Merged a batch of five safety-net fixes

A bunch of small things needed tidying up.

Done
the problem

A bunch of small things needed tidying up. A few server functions had no tests, so we couldn't be sure they saved data correctly. A past bug, where saving a workout set could silently lose its "intent" and "date", had been fixed but never had a test guarding it. Workout day-labels in one older code path weren't being cleaned up, so they could drift away from your history. And the set-logs table had a fake placeholder date ("1970-01-01") it would quietly fall back on if a real date was ever missing.

what I changed
  • Added a test that proves the "save your goal" server function writes to the database correctly, including not wiping out other saved state when you re-onboard. (#155)
  • Added tests that make sure a saved workout set always keeps its "intent" and "date". This locks in the earlier data-loss fix so it can't quietly come back. (#66)
  • Added a test that locks the exact shape of the goal message the app sends at onboarding, so the app and server can never drift out of agreement. (#154)
  • Cleaned up workout day-labels in the older program-building path so they match your real history, the same way a newer path already does. (#192 sibling)
  • Removed the fake "1970" fallback date on the set-logs table. Now a missing date fails loudly instead of silently saving a wrong one. (#67)
how I tested it

All the tests pass locally (the local run is what we trust). Two of the five showed a red mark in the automated cloud checks, I looked at both and confirmed they were unrelated hiccups (a known flaky phone-build job, and a one-off Supabase tool-install failure), not real problems with the changes.
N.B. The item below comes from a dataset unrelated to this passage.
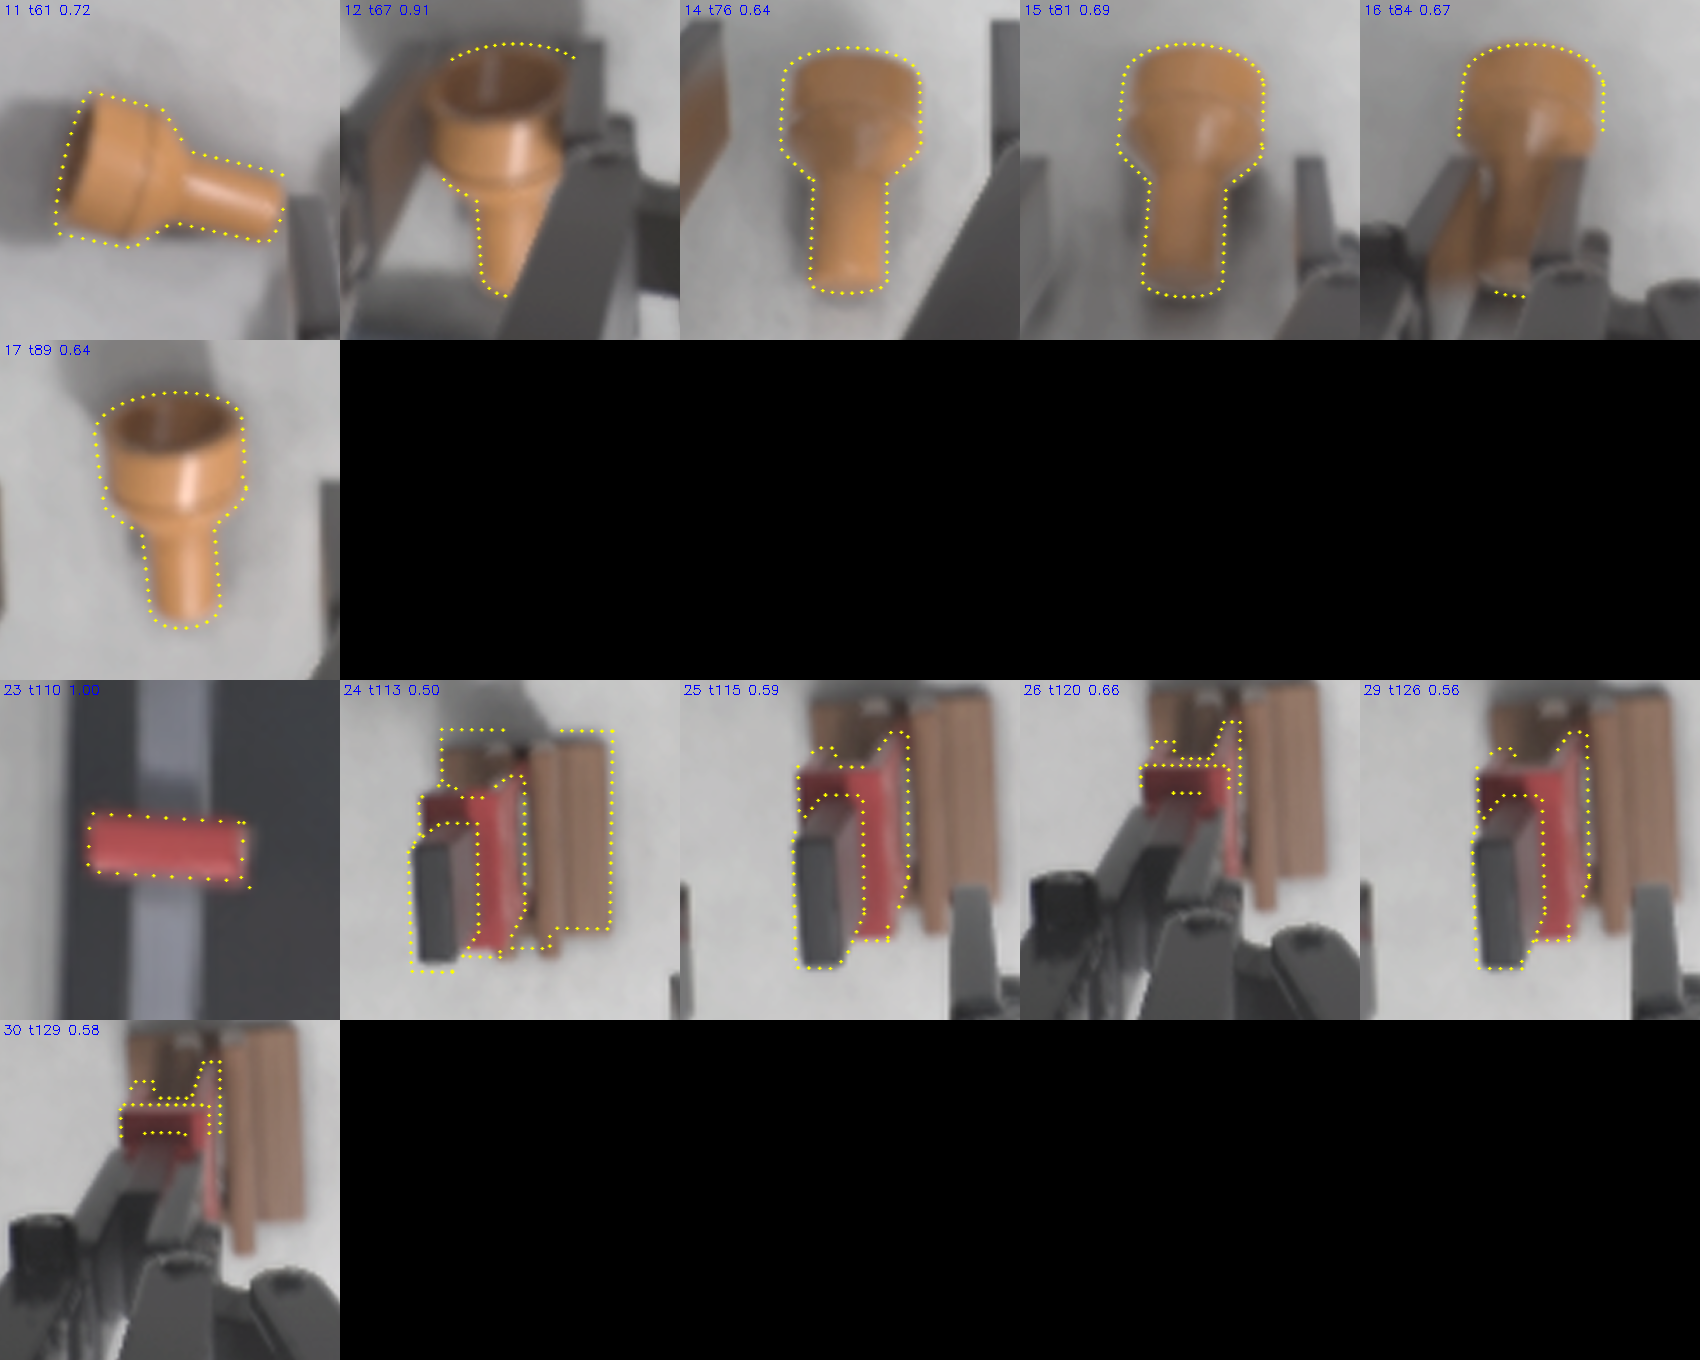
All five merged into main. Pull requests 244, 248, 251, 245, 247, closing issues 155, 66, 154, 243, and 67.

Stopped bad workout "pattern" labels from sneaking in

When the app sends a workout to the server, each set can carry a "pattern" label, like "horizontalpush" for a bench press.

Done
the problem

When the app sends a workout to the server, each set can carry a "pattern" label, like "horizontal_push" for a bench press. The server keeps a fixed list of valid pattern names. But the old code trusted whatever the app sent, even made-up words. Those junk words got dropped into the "what you trained today" list. That list helps the app decide when to quietly clear an old injury or form note, so a junk label could trip that safety check by accident.

what I changed

The server now only accepts a pattern if it's on the real list of valid names. If the app sends junk, the server ignores it and works out the correct pattern from the exercise name instead. So bad data can't sneak in, and it also can't hide the right answer.

how I tested it

I wrote three tests first. Two of them failed before the fix (which proved the bug was real), then passed after. All the important tests pass (91 out of 91).

Done and merged. Filed as issue 239, fixed in pull request 240, now merged into the main branch, issue 239 is closed. (This is also the day the diary started.)